Originally posted by Omniscaper
Thats all well and good Karajorma, but its still no evidence for trans-species evolution.
EDIT; heehee... I think I just mirrored exactly what kara said on the first page of this topic......
Um... what about the transition fossil forms between dinosaurs and birds (Archeopteryx is the obvious one, also composognathus and others)
Othniel Marsh also observed and documented fossil evidence for the evolution of the horse.
Going further back, there are further fossils of developing fish life, including fossils of fish which developed lungs and then limbs (Acanthostega, for example, was a Upper Devonian era fish with both lungs and gills).
http://www.talkorigins.org/faqs/faq-transitional/part1a.html gives some further answers discussing the fossil record as it exists.
Obviously the natural incompleteness of the fossil record means it's never going to be easy (something like all the human population of earth would amount to maybe 10 or less fossils a few million years down the line), but it's wrong to suggest there have been no transitional fossils discovered.
A secondary point over your later mention of the law of thermodynamics; it's my understanding that a misquoted version of that law is a common feature in anti-evolution arguements.

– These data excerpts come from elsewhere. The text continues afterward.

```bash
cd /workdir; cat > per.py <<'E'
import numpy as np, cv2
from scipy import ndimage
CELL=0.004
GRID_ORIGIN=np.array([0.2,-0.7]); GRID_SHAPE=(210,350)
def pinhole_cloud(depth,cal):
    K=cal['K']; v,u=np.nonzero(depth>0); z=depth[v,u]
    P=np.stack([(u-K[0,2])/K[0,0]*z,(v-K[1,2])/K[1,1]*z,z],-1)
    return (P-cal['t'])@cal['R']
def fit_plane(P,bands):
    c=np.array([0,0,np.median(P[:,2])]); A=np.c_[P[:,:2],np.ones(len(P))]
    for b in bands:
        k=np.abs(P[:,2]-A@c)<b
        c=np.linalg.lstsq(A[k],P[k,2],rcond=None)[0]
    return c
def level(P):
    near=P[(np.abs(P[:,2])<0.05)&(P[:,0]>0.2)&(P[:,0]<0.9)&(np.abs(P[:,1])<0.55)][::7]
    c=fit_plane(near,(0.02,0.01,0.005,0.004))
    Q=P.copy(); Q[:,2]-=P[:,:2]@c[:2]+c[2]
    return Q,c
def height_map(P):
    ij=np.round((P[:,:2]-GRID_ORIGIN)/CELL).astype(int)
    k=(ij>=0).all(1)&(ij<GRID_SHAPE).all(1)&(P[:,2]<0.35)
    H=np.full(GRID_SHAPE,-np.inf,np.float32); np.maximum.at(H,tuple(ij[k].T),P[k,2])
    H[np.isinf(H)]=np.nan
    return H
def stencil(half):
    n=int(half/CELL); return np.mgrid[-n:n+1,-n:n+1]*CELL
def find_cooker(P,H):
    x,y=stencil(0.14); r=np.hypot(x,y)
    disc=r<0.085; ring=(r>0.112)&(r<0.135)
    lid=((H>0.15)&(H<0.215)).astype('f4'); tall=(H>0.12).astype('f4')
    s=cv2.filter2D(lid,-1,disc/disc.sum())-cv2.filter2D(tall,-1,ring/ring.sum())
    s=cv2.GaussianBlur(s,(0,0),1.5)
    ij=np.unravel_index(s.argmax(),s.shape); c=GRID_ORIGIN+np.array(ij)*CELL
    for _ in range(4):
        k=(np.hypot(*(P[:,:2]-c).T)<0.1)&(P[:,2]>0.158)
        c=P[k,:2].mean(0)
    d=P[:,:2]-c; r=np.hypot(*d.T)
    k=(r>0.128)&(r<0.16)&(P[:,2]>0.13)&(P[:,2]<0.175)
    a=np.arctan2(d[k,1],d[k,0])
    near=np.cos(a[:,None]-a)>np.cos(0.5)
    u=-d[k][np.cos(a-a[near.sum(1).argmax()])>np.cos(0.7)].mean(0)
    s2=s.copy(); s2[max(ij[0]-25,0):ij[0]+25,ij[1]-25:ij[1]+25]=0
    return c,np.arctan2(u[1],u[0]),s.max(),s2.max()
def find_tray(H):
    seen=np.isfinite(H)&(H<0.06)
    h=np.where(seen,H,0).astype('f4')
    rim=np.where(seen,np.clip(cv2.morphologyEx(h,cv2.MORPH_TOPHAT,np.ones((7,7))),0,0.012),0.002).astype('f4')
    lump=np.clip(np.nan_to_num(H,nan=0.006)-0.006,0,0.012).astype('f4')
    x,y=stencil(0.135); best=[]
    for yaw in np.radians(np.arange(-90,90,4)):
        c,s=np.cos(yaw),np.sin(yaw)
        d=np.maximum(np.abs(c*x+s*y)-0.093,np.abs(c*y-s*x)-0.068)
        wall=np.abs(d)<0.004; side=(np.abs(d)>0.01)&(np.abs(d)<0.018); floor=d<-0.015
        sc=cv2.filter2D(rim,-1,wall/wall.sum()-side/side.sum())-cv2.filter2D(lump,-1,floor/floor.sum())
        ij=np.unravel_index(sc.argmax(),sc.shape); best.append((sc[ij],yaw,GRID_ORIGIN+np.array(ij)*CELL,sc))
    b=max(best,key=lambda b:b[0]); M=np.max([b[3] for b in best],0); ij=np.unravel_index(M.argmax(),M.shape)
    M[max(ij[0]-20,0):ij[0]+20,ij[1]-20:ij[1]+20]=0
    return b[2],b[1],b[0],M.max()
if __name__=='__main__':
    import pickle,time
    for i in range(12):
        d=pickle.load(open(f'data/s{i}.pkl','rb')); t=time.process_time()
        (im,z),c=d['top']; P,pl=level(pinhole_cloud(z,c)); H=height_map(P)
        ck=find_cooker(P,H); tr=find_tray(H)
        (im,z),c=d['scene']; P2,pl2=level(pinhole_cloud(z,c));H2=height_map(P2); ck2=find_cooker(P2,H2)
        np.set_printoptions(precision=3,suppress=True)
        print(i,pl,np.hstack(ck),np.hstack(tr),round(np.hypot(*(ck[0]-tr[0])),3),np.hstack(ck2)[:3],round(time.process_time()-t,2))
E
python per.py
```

However, that arguement - that entropy leads to a disorganised and chaotic system of decay - only applies to
closed systems. And our world / universe clearly isn't that.
Finally (because I can't be bothered reading the rest of the thread and picking up stuff to nitpick), there's not - or at least no longer - an assumption that DNA formed spontaneously; I believe one of the current theories being tested is that it effectively evolved in the prebiotic 'sea' of early earth, i.e. all these long molecular amino acid combinations didn't just emerge in their current form. (although there's not an assumption this was all totally random chance anyways; these things actually tend to 'crystallize' into long molecular chains anyways IIRC).
And, of course, the more likely scenario IIRC is that RNA formed as a precursor to DNA itself.
Of course, the exact conditions of the earth at that point are still being investiagated and discussed; some scientists thing it would take life about a billion years to arise, some believe it only took a few million but had to restart a few times due to meteoric imapct, etc, wiping it out.
An interesting consideration with regards to complexity in creation imply design is, though, that some things aren't well 'designed'. Panda thumbs, for example.
Anyways, point being I think you're discounting a lot of know facts & evidence in your conclusion. The 2nd law of thermodynamics-> entropy thing, if you're meaning it the way I
think you are, is completely off base. And that does worry me a bit, because it's one thing to have legitimate concerns - evolutionary science is still being constantly researched and revised to keep updating the theory - it's another when those concerns aren't as factual as you think they are, because it points to deliberate misinformation somewhere along the line.
The other side of the coin is that these percieved holes in evolutionary theory are being constantly addressed and explored; i.e. part of the scientific process. It's not a case of anything deliberately contradictory being dismissed as is sometimes implied.
Ultimately, for creationism - or any other theory - to provided as a serious alternative to evolution, it has to be both defined and supported with evidence that proves /goes towards proving it rather than seeks to discredit the accepted theory.
I don't believe I've seen either the detailed theory or provative evidence of creationism.